– Но если книга не о сексе, зачем включать туда такие подробности?

– Да ради правды! Если герою книги двадцать пять лет или даже сорок, да пусть и восемнадцать, и он две недели ездит по нормальным городам, по нормальным землям, где живут нормальные люди, я хочу знать, как он справляется со своими сексуальными потребностями. Ты же не будешь утверждать, что человек хотя бы один раз за это время не подумает о сексе и о том, как справиться с собственными устремлениями?

– Не буду.

– Он же не в Гималаи духовными практиками заниматься отправился!

– Даже если и так.

– Даже если и так. Хорошо, я готов даже представить, что такой уникум найдётся. Или пусть он монах, или отказался от всего в силу каких-то убеждений – ну скажи мне об этом. Ты – автор, объясни мне сразу, чтоб я не мучился дурацкими вопросами, чтоб я следил только за мыслью твоей, объясни мне, что этот человек, мой герой, отказался от любовных утех по причине – да по какой угодно причине – по причине разочарования в женщинах. Не будет члена моего в женском лоне, да не оскверню я себя мерзостью такой. И всё! Никаких вопросов. Хотя мне было бы интересно – как он усмирял плоть.

– Всё это какой-то вуайеризм.

– Именно. А разве вся литература не вуайеризм? Это же подглядывание за другими. Другое дело, что приличный автор вкладывает сюда мысль, чтобы ты подглядывал со смыслом. Чтоб вывод делал после подглядывания.

– Так же, как делаешь вывод после еды – хочешь ты этого или нет?

– Конечно!

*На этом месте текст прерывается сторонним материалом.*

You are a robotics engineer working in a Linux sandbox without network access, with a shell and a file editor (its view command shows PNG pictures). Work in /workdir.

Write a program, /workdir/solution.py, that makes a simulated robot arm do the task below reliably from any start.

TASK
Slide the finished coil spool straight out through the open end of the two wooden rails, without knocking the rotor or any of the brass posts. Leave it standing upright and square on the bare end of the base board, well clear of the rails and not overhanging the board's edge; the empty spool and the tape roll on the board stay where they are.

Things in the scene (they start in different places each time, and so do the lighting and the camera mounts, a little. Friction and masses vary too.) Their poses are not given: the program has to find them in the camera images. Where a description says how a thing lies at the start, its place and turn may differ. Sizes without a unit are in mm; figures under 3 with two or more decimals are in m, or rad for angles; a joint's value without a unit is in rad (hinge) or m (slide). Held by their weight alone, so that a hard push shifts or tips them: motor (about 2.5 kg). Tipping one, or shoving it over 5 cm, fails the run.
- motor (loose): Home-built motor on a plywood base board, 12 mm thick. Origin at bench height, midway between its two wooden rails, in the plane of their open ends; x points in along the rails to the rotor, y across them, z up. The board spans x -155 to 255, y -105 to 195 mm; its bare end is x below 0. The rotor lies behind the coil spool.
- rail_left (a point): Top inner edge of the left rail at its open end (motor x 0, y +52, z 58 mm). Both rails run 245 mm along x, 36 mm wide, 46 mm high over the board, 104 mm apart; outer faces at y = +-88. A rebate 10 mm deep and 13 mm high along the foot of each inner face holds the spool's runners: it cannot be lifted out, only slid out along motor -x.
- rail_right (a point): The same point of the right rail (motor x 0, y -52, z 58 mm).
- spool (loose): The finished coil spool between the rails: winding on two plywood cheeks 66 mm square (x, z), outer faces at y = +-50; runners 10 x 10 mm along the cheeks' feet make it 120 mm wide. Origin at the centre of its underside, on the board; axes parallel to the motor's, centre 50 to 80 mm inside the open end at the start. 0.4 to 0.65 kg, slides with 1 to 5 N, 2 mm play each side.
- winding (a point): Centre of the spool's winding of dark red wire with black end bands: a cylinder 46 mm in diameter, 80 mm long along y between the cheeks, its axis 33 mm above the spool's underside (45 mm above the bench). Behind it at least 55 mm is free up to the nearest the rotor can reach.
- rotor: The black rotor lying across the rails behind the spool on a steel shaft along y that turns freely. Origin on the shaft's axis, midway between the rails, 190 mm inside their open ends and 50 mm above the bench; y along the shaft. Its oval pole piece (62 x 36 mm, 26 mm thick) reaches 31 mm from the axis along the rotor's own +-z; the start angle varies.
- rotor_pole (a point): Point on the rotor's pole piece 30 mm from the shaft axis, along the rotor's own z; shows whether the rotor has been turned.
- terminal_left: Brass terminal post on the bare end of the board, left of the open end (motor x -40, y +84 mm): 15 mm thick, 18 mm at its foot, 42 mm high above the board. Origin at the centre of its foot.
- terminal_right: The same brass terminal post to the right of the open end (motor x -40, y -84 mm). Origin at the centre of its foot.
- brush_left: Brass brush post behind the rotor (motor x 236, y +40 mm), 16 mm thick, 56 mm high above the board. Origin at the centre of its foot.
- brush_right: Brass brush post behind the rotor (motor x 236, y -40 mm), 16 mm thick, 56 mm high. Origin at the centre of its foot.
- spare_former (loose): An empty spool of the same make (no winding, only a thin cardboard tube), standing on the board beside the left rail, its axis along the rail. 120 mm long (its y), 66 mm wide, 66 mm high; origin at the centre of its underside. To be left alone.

Один просто съест то, что ему дали, а другой попробует понять, из чего это сделано, как это сделано, с чем это подавать – более того, он будет не прочь дома пуститься в кулинарные эксперименты.

– Если хватает денег и фантазии.

– Именно! С сексом то же самое – ты либо развиваешь в себе этот талант, либо зарываешь поглубже и начинаешь хаять всех, кто, по твоему мнению, ведёт беспорядочный и аморальный образ жизни.

– В беспорядочной еде тоже мало смысла.

– Я тебе об этом и говорю. Мы с тобой не спорим – мы говорим об одном и том же. В еде – когда ты начинаешь в ней разбираться и получать удовольствие не только от насыщения, то есть – удовлетворения потребности в пище, но и работать над своим вкусом… да, вот именно так – это же работа над вкусом! – где очень важно самому себе ставить ограничения. Если посмотреть на некоторых – они не едят, они жрут. Жрут и жрут! И я бы законом запретил такое. Это то, чему надо учить в школе, – правильно и хорошо есть. Чтоб приборами человек умел пользоваться, чтоб салфетка была, чтоб рот закрывал. Я не могу смотреть на людей, которые некрасиво едят, – у меня пунктик. Если человек некрасиво ест – я не могу с ним общаться. Я серьёзно. Меня перекрывает. Ты дома можешь делать всё что угодно, но если ты вышел в люди – будь любезен.

– И как это увязать с сексом?

– Очень просто. Я не говорю, что секс надо вынести на улицу. Но если я иду в специализированный клуб или, знаешь, есть театральные постановки – я не хочу видеть там несимпатичных увальней. Это не должно быть мне противно.

– Некоторые любят несимпатичных увальней. Вопрос симпатии вообще очень скользкий.

– Согласен. Но и я волен в выборе кухни.

– То есть, по сути, и еда, и секс – это стремление к красоте?

– Думаю, да. В этом и проблема – большинство не видит в еде ничего, кроме еды. Им главное – набить желудок. Я воспринимаю еду, как такую же ступень человеческого развития, как все остальные – как прямохождение, как грамотная речь, как выбор музыки. Я не силён в антропологии, но, вероятно, когда-то мы хватали зубами кость, и это никого не волновало. Потом мы встали на ноги, и я задаю себе вопрос: почему это не должно влиять на другие элементарные функции?